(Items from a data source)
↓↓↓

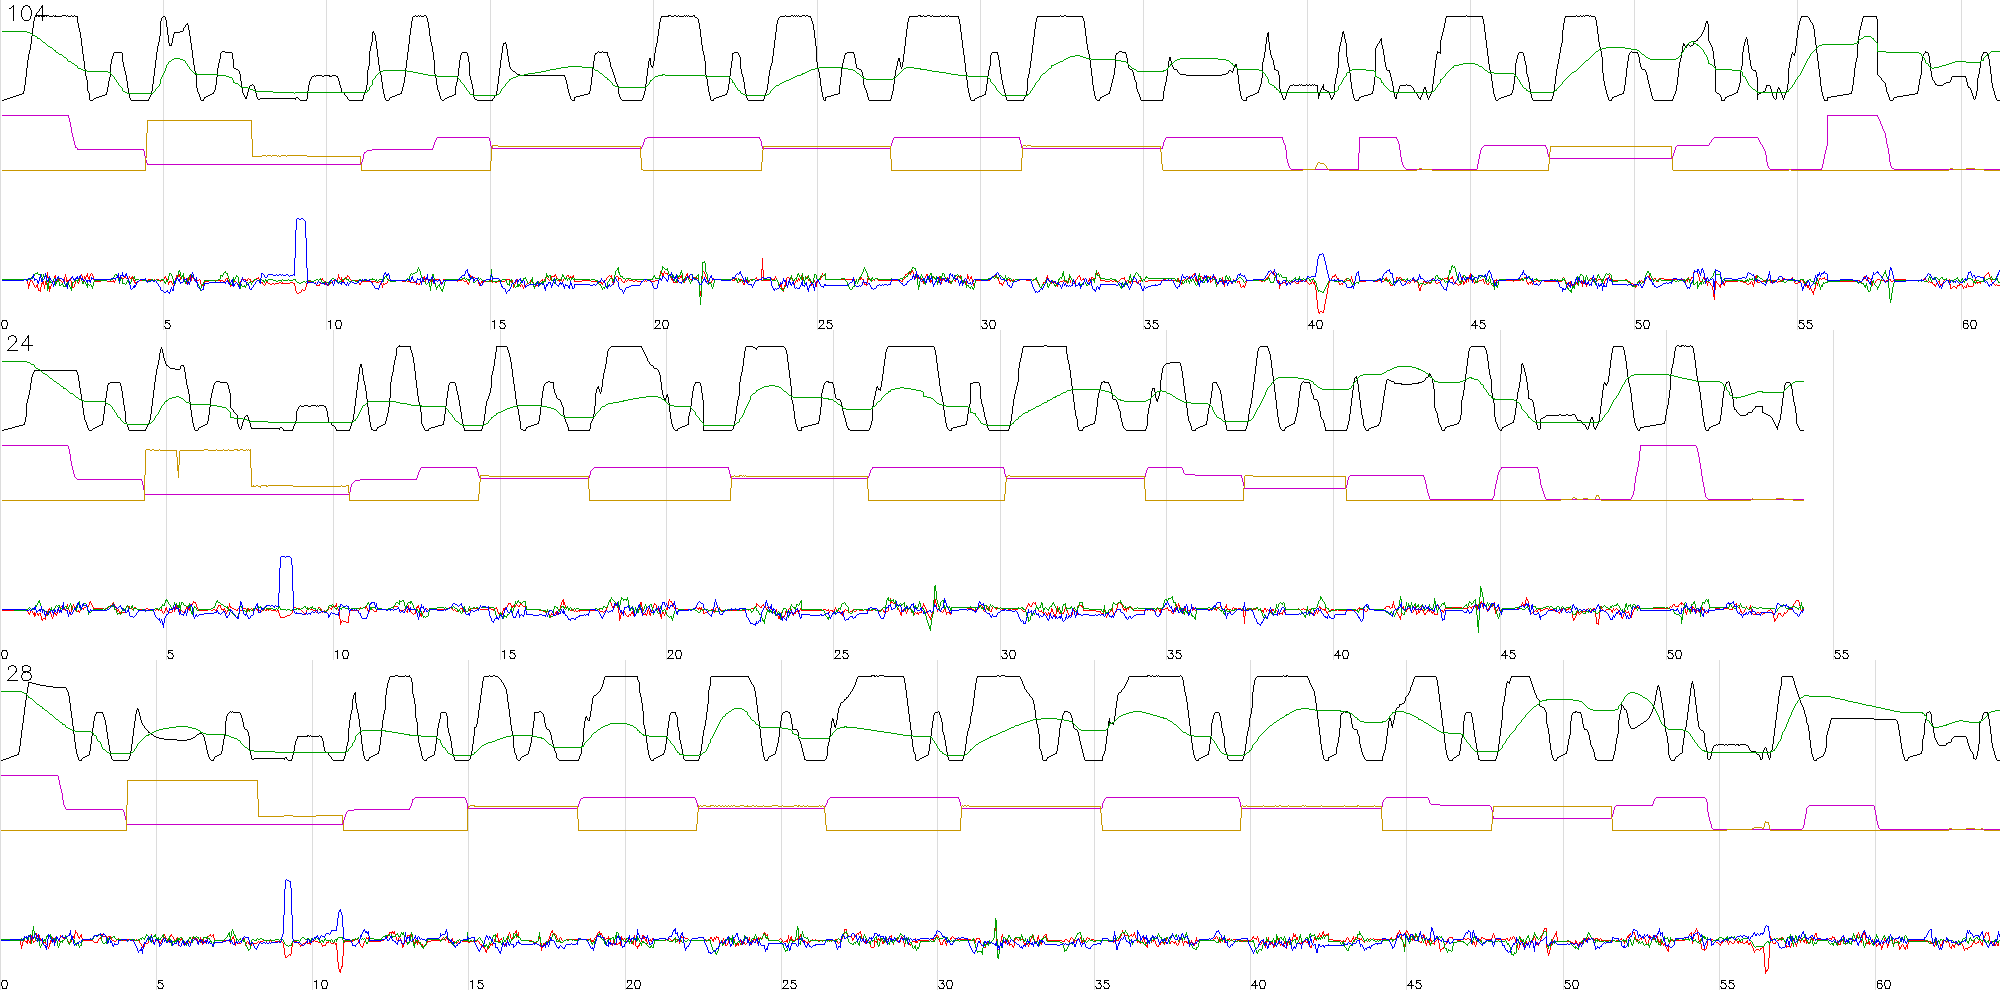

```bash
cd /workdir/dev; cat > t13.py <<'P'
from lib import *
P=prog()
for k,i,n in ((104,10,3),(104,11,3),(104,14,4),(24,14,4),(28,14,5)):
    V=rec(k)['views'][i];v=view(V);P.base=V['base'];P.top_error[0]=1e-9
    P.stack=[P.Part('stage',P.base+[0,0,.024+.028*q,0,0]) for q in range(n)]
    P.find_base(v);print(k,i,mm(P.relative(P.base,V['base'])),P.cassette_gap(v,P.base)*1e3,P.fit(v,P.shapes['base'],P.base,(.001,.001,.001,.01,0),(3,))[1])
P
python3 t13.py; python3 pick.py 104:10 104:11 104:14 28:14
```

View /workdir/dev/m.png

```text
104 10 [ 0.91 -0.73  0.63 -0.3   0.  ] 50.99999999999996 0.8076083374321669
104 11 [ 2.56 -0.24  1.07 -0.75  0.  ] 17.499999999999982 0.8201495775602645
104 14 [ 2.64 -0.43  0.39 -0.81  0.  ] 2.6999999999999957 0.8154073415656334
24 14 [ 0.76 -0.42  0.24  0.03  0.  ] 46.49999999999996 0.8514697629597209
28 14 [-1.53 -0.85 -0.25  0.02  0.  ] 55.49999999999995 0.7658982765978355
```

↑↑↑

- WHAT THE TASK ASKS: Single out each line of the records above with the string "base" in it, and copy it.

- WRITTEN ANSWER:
    V=rec(k)['views'][i];v=view(V);P.base=V['base'];P.top_error[0]=1e-9
    P.stack=[P.Part('stage',P.base+[0,0,.024+.028*q,0,0]) for q in range(n)]
    P.find_base(v);print(k,i,mm(P.relative(P.base,V['base'])),P.cassette_gap(v,P.base)*1e3,P.fit(v,P.shapes['base'],P.base,(.001,.001,.001,.01,0),(3,))[1])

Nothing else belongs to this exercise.